- Dooen
- Coordinates: 36°40′S 142°17′E﻿ / ﻿36.667°S 142.283°E
- Country: Australia
- State: Victoria
- LGA: Rural City of Horsham;
- Location: 311 km (193 mi) NW of Melbourne; 9 km (5.6 mi) NW of Horsham;

Government
- • State electorate: Lowan;
- • Federal division: Mallee;

Population
- • Total: 250 (2021 census)
- Postcode: 3401

= Dooen =

Dooen /ˈduən/ is a locality situated in the Wimmera region, Western Victoria, Australia. The Henty Highway between Mildura and Portland passes through the Dooen. At the 2021 census, Dooen had a population of 250.
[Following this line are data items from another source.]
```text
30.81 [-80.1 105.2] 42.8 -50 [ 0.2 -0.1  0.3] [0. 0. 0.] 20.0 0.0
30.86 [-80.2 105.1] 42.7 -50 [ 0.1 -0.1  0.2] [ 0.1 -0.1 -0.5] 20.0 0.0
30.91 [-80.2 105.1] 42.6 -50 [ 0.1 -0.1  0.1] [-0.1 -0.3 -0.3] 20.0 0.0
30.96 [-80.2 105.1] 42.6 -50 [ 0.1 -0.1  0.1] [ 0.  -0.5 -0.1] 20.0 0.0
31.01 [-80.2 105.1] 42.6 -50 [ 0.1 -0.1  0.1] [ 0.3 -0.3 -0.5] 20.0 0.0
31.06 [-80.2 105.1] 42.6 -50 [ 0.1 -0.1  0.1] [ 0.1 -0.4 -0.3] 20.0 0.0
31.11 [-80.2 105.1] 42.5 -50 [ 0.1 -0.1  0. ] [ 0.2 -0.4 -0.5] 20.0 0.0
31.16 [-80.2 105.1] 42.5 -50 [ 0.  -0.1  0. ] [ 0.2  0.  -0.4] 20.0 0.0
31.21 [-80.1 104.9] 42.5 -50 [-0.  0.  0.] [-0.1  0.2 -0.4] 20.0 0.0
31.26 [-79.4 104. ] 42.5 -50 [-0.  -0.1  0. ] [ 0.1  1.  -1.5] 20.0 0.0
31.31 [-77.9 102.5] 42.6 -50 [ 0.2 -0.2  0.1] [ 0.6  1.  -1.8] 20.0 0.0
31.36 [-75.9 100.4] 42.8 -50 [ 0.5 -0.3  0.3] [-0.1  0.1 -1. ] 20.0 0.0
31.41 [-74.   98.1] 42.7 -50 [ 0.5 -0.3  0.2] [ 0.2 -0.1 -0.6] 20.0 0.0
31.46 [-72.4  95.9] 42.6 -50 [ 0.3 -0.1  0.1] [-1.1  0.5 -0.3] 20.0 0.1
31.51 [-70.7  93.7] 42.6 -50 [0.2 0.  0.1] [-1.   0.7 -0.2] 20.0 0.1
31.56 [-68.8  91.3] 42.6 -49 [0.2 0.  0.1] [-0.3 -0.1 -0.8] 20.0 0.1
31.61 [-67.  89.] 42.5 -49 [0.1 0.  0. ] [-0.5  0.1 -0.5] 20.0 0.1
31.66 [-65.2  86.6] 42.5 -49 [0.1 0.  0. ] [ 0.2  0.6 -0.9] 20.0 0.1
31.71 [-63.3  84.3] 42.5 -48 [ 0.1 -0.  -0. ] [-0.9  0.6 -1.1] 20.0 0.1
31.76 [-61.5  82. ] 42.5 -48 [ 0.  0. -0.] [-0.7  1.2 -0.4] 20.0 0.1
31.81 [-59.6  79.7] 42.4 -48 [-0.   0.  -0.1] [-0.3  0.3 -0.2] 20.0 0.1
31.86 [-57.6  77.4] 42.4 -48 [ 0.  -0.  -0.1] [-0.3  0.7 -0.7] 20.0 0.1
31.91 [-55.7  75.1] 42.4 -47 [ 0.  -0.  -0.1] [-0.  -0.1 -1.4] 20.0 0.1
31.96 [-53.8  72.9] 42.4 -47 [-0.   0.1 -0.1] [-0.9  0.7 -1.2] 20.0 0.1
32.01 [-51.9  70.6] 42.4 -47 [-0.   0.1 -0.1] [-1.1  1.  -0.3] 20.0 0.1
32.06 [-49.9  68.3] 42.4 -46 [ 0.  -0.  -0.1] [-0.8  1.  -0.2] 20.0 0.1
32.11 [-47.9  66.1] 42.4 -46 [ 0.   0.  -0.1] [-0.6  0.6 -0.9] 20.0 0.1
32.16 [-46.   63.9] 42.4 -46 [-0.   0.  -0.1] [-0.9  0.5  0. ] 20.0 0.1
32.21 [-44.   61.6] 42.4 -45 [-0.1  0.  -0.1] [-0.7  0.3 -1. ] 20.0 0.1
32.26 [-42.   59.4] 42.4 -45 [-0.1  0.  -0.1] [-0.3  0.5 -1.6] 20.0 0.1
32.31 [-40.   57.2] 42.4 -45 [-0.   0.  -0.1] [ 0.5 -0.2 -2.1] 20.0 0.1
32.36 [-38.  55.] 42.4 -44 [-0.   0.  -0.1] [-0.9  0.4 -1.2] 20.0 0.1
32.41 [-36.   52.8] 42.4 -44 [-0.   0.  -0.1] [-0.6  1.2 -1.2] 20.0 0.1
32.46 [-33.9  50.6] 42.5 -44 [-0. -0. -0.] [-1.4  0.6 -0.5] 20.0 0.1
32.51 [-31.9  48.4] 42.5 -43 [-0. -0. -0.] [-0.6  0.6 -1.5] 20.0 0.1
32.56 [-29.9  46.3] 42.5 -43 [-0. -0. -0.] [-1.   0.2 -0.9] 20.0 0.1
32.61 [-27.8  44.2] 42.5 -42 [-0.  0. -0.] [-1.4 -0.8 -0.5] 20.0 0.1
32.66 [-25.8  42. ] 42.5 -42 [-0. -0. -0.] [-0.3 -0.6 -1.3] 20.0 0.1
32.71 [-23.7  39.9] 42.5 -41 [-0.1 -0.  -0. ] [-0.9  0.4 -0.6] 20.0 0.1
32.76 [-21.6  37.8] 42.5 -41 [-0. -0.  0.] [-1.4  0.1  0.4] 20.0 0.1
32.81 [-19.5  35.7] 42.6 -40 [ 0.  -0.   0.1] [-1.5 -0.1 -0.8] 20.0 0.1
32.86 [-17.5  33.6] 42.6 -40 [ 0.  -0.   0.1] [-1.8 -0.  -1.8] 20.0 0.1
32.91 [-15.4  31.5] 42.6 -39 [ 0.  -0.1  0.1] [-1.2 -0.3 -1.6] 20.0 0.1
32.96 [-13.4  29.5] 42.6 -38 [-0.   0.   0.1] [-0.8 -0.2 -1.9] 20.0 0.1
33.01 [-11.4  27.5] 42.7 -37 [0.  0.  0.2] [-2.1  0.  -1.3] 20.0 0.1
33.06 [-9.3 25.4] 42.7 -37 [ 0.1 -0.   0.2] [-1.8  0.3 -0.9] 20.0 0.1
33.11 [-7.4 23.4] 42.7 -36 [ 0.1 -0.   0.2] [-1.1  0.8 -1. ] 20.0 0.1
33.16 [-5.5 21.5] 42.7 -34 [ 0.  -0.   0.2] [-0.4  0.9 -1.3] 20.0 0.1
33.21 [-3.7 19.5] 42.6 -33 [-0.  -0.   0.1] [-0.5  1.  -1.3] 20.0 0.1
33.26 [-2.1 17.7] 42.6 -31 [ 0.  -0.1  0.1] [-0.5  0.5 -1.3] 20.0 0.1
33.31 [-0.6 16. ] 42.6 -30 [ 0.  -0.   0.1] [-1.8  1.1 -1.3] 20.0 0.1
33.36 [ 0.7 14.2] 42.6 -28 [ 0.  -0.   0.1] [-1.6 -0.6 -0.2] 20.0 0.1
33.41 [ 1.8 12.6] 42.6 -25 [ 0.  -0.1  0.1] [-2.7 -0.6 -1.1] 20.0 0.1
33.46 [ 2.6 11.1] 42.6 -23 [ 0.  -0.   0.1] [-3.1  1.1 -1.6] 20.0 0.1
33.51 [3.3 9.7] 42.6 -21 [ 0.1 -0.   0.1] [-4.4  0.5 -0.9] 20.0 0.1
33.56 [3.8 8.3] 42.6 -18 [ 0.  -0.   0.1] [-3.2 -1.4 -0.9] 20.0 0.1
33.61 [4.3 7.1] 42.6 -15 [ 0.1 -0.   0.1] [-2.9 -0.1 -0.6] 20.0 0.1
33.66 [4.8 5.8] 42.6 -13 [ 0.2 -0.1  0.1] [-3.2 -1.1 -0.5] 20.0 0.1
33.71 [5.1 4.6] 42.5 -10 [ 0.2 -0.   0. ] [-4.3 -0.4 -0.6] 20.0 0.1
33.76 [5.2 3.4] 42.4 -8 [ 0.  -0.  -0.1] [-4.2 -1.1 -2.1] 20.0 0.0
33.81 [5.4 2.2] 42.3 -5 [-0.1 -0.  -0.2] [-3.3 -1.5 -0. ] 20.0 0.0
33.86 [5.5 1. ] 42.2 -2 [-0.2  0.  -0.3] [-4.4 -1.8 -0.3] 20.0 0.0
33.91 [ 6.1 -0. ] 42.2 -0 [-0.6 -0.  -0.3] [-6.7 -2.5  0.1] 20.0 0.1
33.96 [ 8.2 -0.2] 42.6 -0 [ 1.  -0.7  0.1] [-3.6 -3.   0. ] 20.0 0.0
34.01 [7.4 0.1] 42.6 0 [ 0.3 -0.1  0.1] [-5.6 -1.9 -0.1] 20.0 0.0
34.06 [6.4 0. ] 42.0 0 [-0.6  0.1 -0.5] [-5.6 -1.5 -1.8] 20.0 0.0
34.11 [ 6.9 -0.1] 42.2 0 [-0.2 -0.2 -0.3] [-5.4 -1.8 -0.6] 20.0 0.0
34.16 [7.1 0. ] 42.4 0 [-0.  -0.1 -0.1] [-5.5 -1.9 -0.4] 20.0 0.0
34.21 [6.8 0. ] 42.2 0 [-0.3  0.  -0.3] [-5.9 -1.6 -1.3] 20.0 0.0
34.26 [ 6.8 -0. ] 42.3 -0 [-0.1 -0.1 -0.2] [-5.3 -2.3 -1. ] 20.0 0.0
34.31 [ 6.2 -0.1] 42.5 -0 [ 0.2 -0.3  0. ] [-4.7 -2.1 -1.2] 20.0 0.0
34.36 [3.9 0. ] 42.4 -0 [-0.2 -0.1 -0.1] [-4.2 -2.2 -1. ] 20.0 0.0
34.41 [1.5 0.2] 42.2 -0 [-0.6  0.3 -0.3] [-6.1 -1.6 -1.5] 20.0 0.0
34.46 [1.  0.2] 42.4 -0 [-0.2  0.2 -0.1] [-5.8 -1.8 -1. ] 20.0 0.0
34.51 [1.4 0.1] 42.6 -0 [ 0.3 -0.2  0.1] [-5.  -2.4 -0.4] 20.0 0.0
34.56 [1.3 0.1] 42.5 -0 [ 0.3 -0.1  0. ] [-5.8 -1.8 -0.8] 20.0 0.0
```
Dooen Post Office opened on 1 September 1877 and closed in 1982.
The Old Dooen pub is one of the few remaining occupied buildings and is popular amongst the agricultural students of Longerenong College. The Dooen School closed in 1994, the Dooen Hall is all that remains on the site.

== Communications ==
The ABC Western Victoria transmitter at Dooen, named 594 3WV, was built in 1936. The mast is 201 metres tall and the transmitter generates 50 kilowatts of power, with only 13 other more powerful broadcast towers in Australia. The lattice work at the top of the mast is 19 metres in diameter.

== Transport ==
The Wimmera Intermodal Freight Terminal ( inland port) opened on the Western standard gauge line at Dooen in August 2012. By 2014 over 700 ISO containers were moving through the terminal each week, on one of nine weekly intermodal trains between Melbourne and Dooen.